Eu estava sob estresse, preso no carro. Na minha geração havia a santíssima trindade do xingamento: 'filho da puta', 'corno', 'viado'. Carioca usa muito. Mas não tenho preconceito, escuto Cazuza, vi show da Legião Urbana, gosto do Freddie Mercury. O que importa é a arte.
Na hora da raiva, sobrou até para o cineasta João Moreira Salles, a quem Guilherme pede "mil perdões" por ter chamado de "alienado".

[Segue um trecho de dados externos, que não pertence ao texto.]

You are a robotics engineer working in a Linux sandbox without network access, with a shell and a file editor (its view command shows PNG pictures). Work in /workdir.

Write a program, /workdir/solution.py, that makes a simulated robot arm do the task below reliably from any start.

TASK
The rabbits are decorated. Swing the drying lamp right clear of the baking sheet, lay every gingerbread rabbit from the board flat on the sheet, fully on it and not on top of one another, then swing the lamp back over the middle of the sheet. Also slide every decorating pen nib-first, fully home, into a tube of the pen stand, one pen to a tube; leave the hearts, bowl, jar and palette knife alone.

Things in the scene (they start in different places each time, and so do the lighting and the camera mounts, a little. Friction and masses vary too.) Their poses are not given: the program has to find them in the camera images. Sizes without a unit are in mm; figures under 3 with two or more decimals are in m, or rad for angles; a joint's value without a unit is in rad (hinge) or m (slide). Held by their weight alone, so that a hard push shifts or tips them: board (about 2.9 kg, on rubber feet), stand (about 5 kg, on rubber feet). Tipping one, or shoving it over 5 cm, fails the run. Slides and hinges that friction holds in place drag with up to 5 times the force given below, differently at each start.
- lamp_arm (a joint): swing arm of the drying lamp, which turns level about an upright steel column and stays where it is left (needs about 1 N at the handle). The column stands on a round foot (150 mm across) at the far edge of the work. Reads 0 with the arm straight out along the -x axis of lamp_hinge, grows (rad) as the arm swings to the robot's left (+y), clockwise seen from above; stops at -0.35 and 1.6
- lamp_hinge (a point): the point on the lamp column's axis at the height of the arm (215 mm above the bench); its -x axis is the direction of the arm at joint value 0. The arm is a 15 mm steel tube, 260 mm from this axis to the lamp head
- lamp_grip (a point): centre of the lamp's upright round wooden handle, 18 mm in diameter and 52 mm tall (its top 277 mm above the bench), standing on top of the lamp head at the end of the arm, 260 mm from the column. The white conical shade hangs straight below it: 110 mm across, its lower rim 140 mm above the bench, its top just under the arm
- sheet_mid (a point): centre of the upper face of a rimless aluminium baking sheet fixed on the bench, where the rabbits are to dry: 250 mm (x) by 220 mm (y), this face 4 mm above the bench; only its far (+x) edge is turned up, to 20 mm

O Guilherme Meirelles cinéfilo é fã de 'Santiago', um documentário introspectivo. João Moreira Salles ainda fez 'Notícias de uma Guerra Particular', foi um equívoco tratá-lo como alienado.
Para o Guilherme atual, de 49 anos, a "coroa" de alienado é do novelista Manoel Carlos. "E ninguém tasca".
Os cariocas vividos por atores com sobrenomes Gianecchini, Fischer e Dieckmann... Pré-requisito para viver um 'típico carioca' na novela das nove: não parecer um 'típico carioca'. Nada contra descendentes de italianos, por favor, só questiono o padrão de beleza eurocêntrico do Projac.
E o carro, que estava com o IPVA em dia, e encheu de "água da chuva misturada à água de esgoto"?
O carro, um Gol "bolinha" comprado pelo pai dele em 1997, mais que apenas um meio de transporte, tinha valor sentimental —e resiste até hoje, ainda sob a posse de Guilherme.
Meu pai morreu em 2003, e eu não tinha carteira de motorista. Por dois anos, o Gol ficou parado na garagem. Os funcionários do condomínio cuidavam bem dele, limpavam.
Guilherme até falou mais sobre isso em seu recém-lançado canal no YouTube.
Uma das poucas coisas que não mudaram nessa década que se passou foi a relação de Guilherme com o Rio.
Fico tão louco com o Rio que às vezes tenho vontade de me mudar para São Paulo ou de buscar a paz em Maceió, atrás de 'um dia quente, um bom lugar para ler um livro', porque lá não tem como ser 'um dia frio'. Mas aqui estão as minhas raízes, fico na esperança de solucionarem esse caos.